1. Get your finances in order

While you’ve been living at home, you probably had at least some kind of financial safety net. Now that you’re moving out on your own, you need to have a better understanding of what a budget is and how it works. Even though this isn’t the most fun step of moving out of your parents’ house, it’s an important one.

  • Start tracking your monthly income, and find out what your average monthly expenses are. Start by listing the non-negotiable payments like your car, groceries, phone bill, and so on. Then break down how much income you’ll need and how much you can afford and want to spend on rent.
  • Plan your budget for moving out — including the cost of hiring a moving company or a rental moving truck. Get a fixed quote so you know what to expect, and compare renting a truck to using professional movers.
  • Determine what you’ll have left to spend on purchases you will need to make for your first apartment. Since you’ll likely need to pay a deposit as well as your first month’s rent, tuck away some extra cash in the months leading up to your move. Take a look at this blog post for some great advice on saving up for your first move.

2. Nail down a steady job

Congratulations, you’re an adult! You probably feel like you have a lot to learn, and no place will teach you faster than the workplace. Most young adults who first head out into the world start their climb to the top in some sort of entry-level position. In most industries, such positions are not famous for fat paychecks, but don’t let this discourage you! Instead, use this job as an opportunity to showcase and build your talent and ambition and plan wisely for future success.

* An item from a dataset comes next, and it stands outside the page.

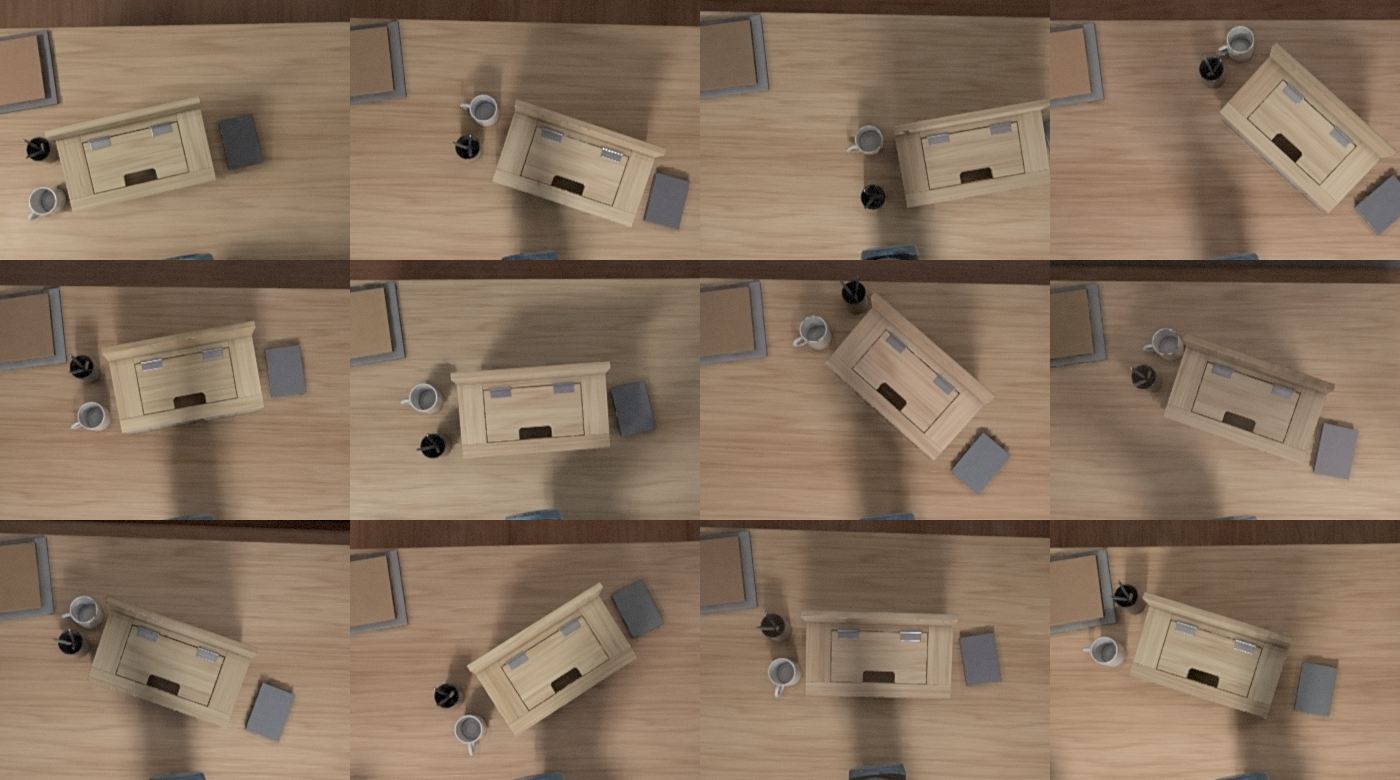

Keep in mind: if your entry-level job doesn’t cover the rent, maybe it’s not the time to move out on your own until you create some stability.

3. Find a suitable place to live

This might take some time, but it will definitely pay off if you don’t rush it. There are lots of places to look for a good apartment online, and the best place to start is your social media profiles.

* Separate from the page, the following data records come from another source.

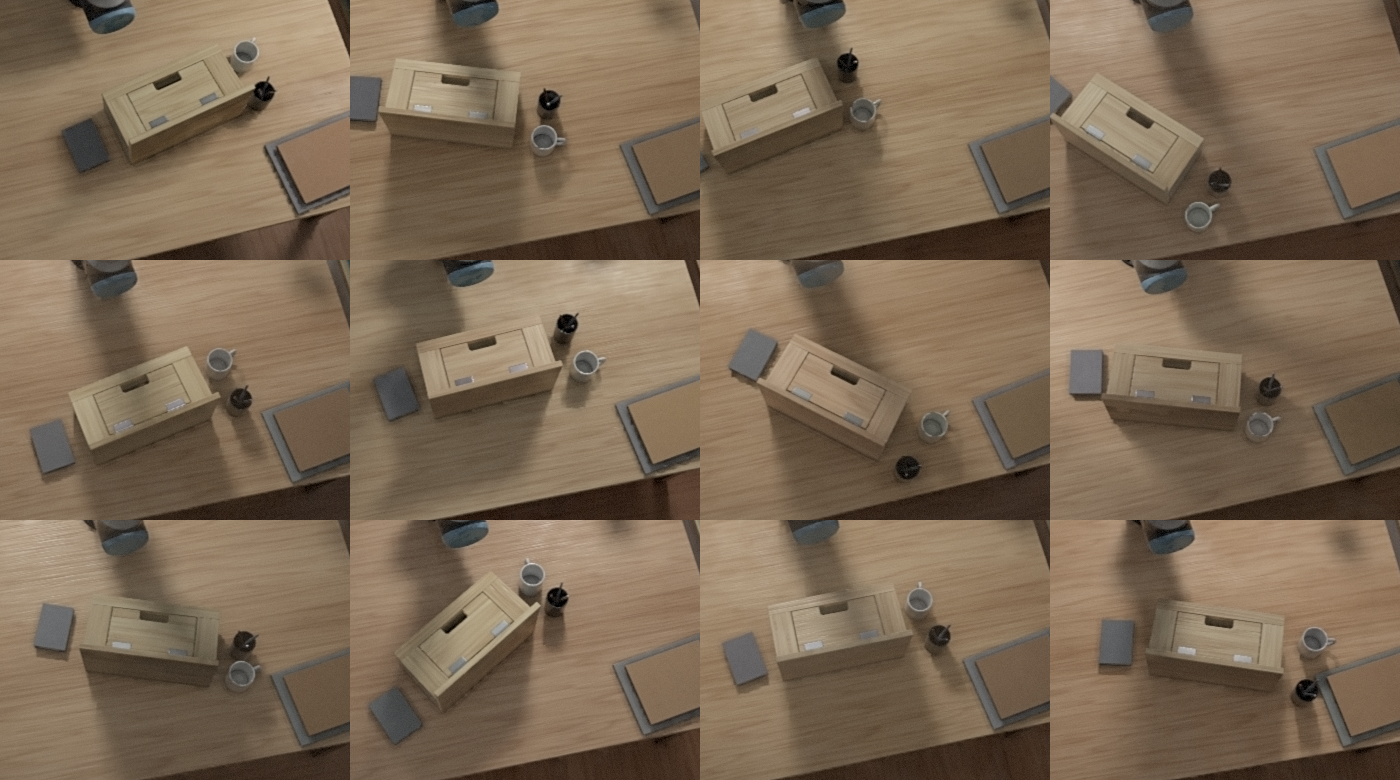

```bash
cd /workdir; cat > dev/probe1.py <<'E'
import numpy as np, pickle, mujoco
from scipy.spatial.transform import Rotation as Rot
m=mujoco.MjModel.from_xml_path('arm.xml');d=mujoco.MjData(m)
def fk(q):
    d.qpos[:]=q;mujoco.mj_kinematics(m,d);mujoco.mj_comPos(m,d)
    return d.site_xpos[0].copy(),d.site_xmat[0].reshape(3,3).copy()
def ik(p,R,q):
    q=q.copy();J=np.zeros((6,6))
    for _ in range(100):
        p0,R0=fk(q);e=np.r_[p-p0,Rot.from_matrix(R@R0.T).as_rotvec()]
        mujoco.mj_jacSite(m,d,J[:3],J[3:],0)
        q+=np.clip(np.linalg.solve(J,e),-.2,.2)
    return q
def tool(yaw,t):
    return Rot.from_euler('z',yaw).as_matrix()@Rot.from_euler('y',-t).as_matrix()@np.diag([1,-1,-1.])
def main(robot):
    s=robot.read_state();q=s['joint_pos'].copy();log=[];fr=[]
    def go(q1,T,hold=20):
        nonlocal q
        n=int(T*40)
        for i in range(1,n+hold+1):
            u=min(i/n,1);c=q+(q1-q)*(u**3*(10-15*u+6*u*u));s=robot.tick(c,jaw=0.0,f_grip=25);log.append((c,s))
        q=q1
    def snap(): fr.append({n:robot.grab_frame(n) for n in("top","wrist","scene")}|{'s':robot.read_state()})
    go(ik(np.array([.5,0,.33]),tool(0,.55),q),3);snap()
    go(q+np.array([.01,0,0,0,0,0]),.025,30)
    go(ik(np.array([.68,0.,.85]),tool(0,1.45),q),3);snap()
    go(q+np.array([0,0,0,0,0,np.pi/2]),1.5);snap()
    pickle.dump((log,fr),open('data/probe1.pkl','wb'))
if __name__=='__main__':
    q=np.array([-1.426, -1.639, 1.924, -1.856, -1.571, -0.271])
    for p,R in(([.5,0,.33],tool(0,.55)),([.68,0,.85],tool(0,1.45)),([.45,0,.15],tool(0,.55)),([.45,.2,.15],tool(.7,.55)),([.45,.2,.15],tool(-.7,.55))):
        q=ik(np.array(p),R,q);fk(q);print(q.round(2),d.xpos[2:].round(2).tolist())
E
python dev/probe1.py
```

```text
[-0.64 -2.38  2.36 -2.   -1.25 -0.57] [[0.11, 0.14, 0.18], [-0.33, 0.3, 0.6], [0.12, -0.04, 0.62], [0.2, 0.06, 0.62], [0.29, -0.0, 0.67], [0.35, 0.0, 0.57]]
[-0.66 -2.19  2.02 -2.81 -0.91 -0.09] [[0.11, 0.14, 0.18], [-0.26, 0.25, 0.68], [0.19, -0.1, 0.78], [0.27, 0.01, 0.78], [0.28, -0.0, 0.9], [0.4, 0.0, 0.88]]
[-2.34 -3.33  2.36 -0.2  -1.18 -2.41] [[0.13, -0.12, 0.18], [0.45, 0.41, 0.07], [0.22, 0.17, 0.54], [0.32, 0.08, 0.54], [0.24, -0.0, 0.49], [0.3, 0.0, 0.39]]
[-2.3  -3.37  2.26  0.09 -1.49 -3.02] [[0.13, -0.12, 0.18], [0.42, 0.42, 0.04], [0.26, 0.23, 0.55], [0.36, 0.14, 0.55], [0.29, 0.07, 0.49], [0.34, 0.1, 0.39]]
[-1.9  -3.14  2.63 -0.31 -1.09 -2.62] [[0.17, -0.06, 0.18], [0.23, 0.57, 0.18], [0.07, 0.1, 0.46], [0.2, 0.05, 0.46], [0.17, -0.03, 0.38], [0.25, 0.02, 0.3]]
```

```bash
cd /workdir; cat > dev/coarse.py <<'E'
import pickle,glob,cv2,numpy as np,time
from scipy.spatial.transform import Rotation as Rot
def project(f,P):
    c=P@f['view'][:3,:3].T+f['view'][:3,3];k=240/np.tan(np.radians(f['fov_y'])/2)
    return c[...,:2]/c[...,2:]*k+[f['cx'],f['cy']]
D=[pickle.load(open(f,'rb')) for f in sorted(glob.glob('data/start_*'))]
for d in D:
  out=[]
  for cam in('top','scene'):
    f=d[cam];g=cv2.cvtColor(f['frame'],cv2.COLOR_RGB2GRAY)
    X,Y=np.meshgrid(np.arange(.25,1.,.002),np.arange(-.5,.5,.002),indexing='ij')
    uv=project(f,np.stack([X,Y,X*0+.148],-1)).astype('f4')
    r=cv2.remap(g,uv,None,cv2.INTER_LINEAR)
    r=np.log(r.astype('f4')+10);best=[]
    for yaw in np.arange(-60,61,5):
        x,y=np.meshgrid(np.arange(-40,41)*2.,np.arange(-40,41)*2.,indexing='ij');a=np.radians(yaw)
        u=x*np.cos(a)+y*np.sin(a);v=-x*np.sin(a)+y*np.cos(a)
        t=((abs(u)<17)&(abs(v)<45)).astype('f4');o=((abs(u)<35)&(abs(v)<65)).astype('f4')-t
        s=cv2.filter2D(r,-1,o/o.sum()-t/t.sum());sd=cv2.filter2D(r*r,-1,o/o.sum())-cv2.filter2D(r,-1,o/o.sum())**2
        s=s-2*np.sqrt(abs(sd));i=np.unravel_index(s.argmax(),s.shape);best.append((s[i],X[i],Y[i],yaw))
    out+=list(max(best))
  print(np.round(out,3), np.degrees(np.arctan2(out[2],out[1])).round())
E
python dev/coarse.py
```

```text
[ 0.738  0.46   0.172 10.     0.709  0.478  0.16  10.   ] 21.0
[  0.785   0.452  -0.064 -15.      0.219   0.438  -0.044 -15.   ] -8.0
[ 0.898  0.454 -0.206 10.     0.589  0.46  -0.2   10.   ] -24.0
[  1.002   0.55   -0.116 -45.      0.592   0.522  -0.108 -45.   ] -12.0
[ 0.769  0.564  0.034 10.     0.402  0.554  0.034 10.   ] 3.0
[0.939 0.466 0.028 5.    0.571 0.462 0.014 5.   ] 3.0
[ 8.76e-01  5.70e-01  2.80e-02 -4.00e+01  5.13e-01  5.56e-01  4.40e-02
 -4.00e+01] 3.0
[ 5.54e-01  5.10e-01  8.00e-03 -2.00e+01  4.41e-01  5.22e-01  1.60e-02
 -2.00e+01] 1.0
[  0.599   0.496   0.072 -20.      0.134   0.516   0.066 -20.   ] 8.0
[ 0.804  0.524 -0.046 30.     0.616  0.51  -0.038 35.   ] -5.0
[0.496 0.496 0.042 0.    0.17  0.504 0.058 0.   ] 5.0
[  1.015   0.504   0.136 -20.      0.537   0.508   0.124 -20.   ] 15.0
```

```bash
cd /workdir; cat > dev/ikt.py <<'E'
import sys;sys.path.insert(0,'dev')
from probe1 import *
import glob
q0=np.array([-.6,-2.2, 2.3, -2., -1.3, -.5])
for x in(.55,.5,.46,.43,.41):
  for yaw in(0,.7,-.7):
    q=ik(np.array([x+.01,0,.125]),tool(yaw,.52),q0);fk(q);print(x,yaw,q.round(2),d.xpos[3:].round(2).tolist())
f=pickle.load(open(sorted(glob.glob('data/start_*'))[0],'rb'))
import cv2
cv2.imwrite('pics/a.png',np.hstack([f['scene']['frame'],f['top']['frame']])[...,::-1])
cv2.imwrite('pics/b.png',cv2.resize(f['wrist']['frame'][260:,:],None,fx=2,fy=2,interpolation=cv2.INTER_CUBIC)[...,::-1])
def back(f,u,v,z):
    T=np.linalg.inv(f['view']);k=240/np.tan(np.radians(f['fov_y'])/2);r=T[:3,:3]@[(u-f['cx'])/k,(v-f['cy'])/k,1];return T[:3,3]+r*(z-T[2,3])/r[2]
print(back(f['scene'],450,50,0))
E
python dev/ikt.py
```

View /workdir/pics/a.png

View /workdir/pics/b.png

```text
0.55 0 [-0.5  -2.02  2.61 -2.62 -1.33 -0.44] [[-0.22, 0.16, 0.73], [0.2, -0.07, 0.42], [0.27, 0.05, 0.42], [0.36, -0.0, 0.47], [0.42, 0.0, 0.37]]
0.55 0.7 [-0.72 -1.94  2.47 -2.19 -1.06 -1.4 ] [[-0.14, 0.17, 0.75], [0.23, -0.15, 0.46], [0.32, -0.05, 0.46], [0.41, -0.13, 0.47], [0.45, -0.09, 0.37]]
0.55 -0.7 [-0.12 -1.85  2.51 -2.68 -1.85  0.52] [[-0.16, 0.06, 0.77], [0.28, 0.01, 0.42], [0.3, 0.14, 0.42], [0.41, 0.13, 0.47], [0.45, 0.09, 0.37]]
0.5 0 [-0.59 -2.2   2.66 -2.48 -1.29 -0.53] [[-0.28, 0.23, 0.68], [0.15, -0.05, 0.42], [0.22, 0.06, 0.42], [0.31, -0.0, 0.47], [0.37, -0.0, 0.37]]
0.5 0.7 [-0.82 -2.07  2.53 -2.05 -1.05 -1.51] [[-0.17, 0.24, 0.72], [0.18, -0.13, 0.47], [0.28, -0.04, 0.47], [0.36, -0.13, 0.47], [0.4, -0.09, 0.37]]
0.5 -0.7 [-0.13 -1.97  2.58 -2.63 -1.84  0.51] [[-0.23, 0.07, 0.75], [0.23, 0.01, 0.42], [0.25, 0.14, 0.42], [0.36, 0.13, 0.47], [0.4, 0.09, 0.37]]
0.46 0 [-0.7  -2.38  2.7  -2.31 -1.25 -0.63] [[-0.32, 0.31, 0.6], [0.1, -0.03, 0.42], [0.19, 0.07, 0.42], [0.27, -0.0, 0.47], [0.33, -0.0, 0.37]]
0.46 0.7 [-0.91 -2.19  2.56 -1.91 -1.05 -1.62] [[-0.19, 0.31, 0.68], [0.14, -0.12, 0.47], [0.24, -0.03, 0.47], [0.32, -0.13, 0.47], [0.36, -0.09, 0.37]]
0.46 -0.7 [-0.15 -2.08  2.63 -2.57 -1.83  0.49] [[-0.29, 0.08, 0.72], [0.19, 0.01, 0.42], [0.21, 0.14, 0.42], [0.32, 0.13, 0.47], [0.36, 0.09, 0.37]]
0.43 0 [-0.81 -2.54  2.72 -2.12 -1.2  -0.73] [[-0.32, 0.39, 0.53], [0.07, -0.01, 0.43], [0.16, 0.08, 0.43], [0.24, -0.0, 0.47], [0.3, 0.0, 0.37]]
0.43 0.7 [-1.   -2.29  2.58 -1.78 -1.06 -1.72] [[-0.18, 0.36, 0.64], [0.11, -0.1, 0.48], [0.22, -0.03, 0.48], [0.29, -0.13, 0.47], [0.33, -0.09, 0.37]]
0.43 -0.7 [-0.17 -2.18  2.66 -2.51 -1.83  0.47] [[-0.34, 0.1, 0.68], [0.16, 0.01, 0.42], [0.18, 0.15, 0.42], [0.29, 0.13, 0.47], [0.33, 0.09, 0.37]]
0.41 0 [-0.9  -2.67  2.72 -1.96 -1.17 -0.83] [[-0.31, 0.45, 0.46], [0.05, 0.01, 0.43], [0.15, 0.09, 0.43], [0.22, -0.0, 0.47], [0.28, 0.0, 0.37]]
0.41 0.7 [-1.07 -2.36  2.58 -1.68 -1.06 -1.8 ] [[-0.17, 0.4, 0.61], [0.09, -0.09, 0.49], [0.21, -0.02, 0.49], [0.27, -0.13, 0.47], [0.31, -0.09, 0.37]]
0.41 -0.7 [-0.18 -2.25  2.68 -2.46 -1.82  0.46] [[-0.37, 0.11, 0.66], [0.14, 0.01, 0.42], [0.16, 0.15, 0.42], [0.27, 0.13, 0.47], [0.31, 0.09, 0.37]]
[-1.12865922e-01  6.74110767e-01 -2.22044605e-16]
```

  • Get the word out that you’re looking for a great rental and see what comes up. Be clear about your price range and desired location.
  • You can also go through listings on Craigslist, Apartments.com, ForRent, or Rent Jungle.
  • Stick to your rent budget! It may be tempting to choose something slightly out of your price range just because it’s nice, but you’ll likely regret it down the road.
  • Choose your location to be close to your workplace, as well as other places of interest. For example, you might want to live near a gym, a park, or a really good bakery.
  • Make sure your new home is safe. If the rent seems too low, check the crime rate on that street before signing the lease.
  • Decide how important it is for your new apartment to have good public transportation. It could potentially make your social life livelier and might even mean you can ditch your car (and car payments).

In any case, plan ahead and start collecting things you’ll need for your new abode like furniture, kitchen items, and personal essentials — unless you’re planning on moving cross-country. In that case, it’s smarter to buy those things once you’ve moved. Check out this first apartment moving checklist to know what you should start stocking up on.

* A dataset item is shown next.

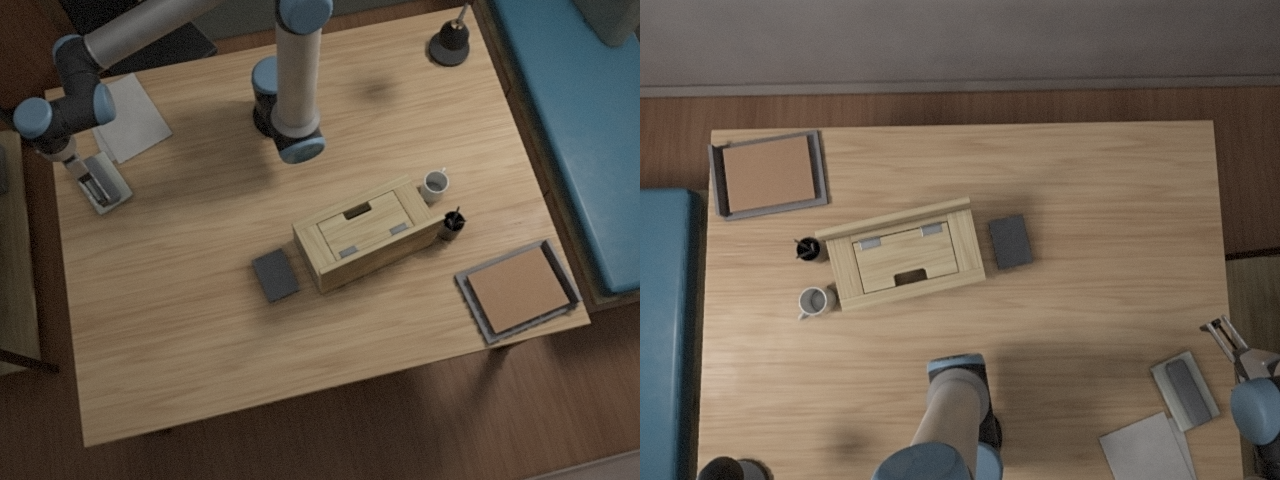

(Video) Moving Out For The First Time Survival Tips | Adulting with Naturally Negeen

4. Hire a professional moving company

This is one of the tips for moving out that many unfortunately miss: a professional moving company will take the hassle and backache out of moving. You have enough to worry about with the rest of the small details, so let a team of full-service movers do the work and make your first moving experience a good one. Getting a quote from Unpakt will help you factor this expense into your moving budget well in advance, too — so you can stay on top of your finances and make sure you get a good deal on moving coverage to protect your belongings.

8 Tips for Moving Out for the First Time | Unpakt Blog (1)

5. Create a schedule of chores

In those first few months of living out on your own, it can be tempting to let everything get a little loose. A sink overflowing with dirty dishes, laundry that never gets folded, a bathroom that just gathers layers of grime… you get the picture. Trust us, after a while, you’ll wish you haven’t let things get so bad.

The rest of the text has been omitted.